At the same time, behavioral health work can carry a weight that doesn’t always lift at the end of the day. Secondary trauma and vicarious stress are occupational realities, not personal failures. Addressing this requires real infrastructure, which is why Eliot built its Critical Incident Response Team (CIRT).
CIRT is a fundamental component of Eliot’s intentional, in-house staff wellness infrastructure: a trained team of clinicians and leaders who provide structured, evidence-based support following serious incidents, alongside ongoing proactive wellness programming across the organization. As Mental Health Awareness Month invites us to focus on the mental health of our communities, it’s worth turning that lens inward toward the people doing the work.
A Gap That Needed Filling
CIRT didn’t emerge from a policy document. It grew from a recognized need, and from the honesty to name it.

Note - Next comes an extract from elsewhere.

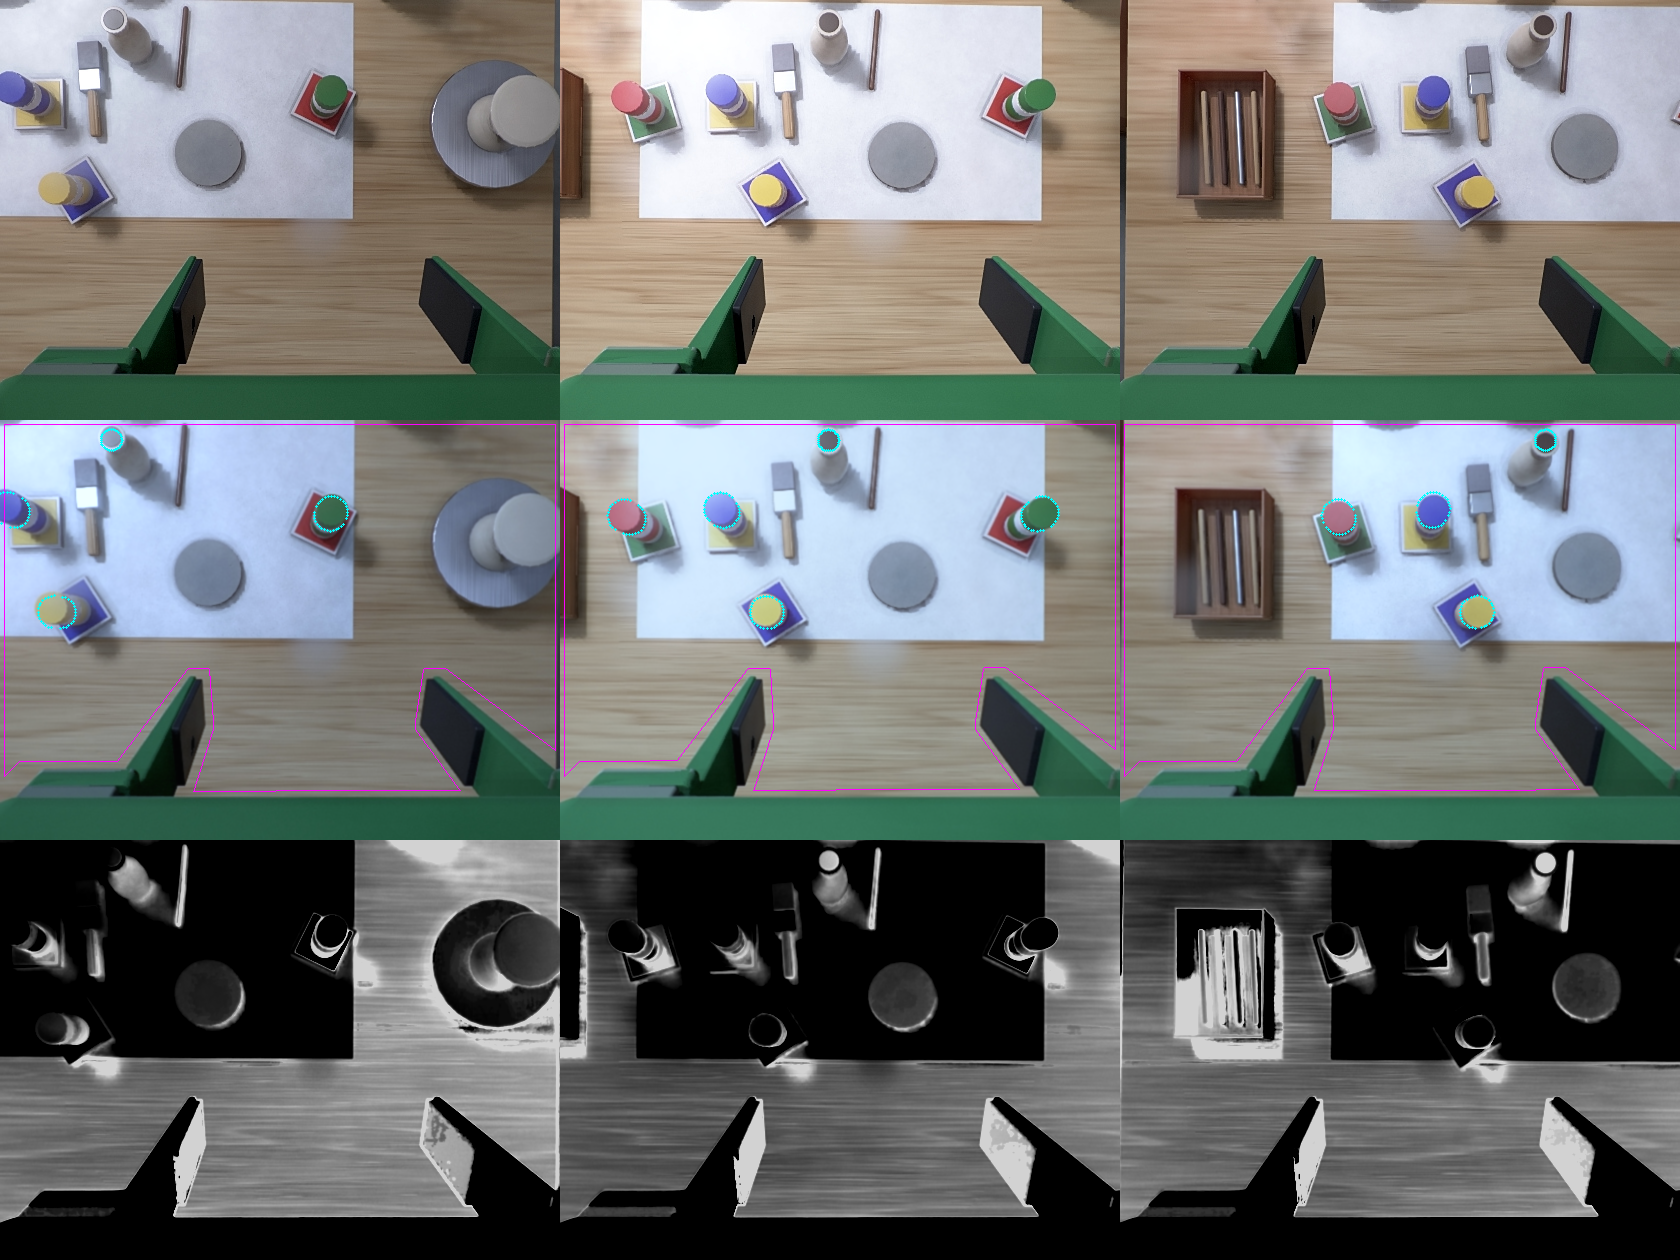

“The organization formally recognized that there had been no formal mechanism from which we could respond when there was a client death or there was a suicide,” Deborah Garfield, Director of Clinical Training & Implementation, recalled. This became a catalyst. Eliot partnered with Riverside’s Trauma Center, an organization that has responded to events as significant as the Boston Marathon bombing and is contracted by the state to support school communities following suicides, to train a formal team in Critical Incident Response and Psychological First Aid. That was roughly 15 years ago.
Since then, CIRT has grown into a multi-faceted staff wellness program serving the full breadth of Eliot’s workforce.
Two Tracks, One Purpose
CIRT operates on two parallel tracks, each designed for a different kind of need.
The first is critical incident response: a structured, evidence-based team activation that follows events like client deaths, staff assaults, or other traumatic occurrences. When a manager submits a request, the coordination moves quickly: outreach to determine what staff need, volunteer responders identified, and a debrief session organized, often within 24 to 48 hours. In some cases, responders have arrived the same day.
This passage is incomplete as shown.